Sin irse al extremo de un pintoresquismo romántico -o ingenuo- que ve en los pueblos originarios sólo una suma de bondades (con lo que se estaría reeditando el mito del «buen salvaje», mito eminentemente racista en definitiva), también es cierto que el fenómeno de los pueblos indígenas de Latinoamérica no se agota con una lectura desde los parámetros del economicismo marxista ortodoxo. Sin dudas los indígenas son campesinos, en muchos casos con limitado acceso a la tierra y con los mismos problemas que agobian a cualquier campesino pobre del continente, pero también tienen otras demandas específicas que no van a deponer. De ahí aquella expresión: «como indios nos conquistaron, como indios nos liberaremos» .
No hay dudas que el colectivo «pueblos indígenas» encierra un gran potencial de cambio. La resistencia histórica de cinco siglos viene esperando en silencio. Por lo pronto su reivindicación de territorialidad es ya un desafío al gran capital, en tanto cuestiona el paso avasallador de las grandes empresas petroleras, mineras o explotadoras de la biodiversidad que justamente apuntan a los lugares donde ancestralmente habitan esos colectivos. Por el solo hecho de plantear una pertenencia histórica de esas tierras, eso ya constituye un obstáculo a la lógica de los grandes capitales. Mucho más aún si esas reivindicaciones van de la mano de organización política y articulación con «problemas en común con otras clases y sectores populares», tal como pedía la Declaración de Quito. La geoestrategia hemisférica de Washington ya lo intuyó, de ahí la caracterización de «peligroso» para los nuevos escenarios que le desafían su hegemonía en los próximos años con los movimientos indígenas en crecimiento. La opción, como siempre, es la represión. Pero también la asimilación. En esa lógica aparecen las «ayudas» que el Banco Mundial y otros organismos internacionales similares vienen otorgando para impedir que se consoliden sujetos colectivos indígenas, al menos en tanto opción alternativa real. El ecuatoriano Pablo Dávalos lo expresó con claridad: «Cuando los indios emergen en el 90 empieza también la cooperación para el desarrollo. Las ONG del desarrollo aterrizan en el corazón del movimiento. (…) La cooperación rompe las solidaridades e inaugura rivalidades entre las comunidades con la creación de organizaciones de segundo grado que empiezan a disputar los recursos de la cooperación».

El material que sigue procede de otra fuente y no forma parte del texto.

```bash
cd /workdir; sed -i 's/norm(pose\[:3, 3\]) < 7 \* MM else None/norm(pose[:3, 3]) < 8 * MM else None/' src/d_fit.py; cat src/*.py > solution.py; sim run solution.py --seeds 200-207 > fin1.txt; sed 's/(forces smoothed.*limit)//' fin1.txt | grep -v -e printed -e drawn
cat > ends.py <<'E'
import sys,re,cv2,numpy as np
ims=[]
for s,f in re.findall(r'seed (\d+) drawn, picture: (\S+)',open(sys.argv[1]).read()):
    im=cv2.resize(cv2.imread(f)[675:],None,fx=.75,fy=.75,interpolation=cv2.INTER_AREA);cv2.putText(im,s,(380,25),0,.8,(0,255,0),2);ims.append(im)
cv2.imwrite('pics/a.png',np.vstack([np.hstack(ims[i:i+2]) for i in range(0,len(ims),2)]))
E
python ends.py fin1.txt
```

El indigenismo por el indigenismo puro puede derivar en folclore, o en fundamentalismo. De eso no caben dudas. Pero negar la especificidad de las luchas de los pueblos indígenas convirtiéndolos mecánicamente en campesinos es un déficit en la acción política que pretende transformar la actual realidad político-social. Como siempre, la realidad es mucho más verde que el gris de la teoría.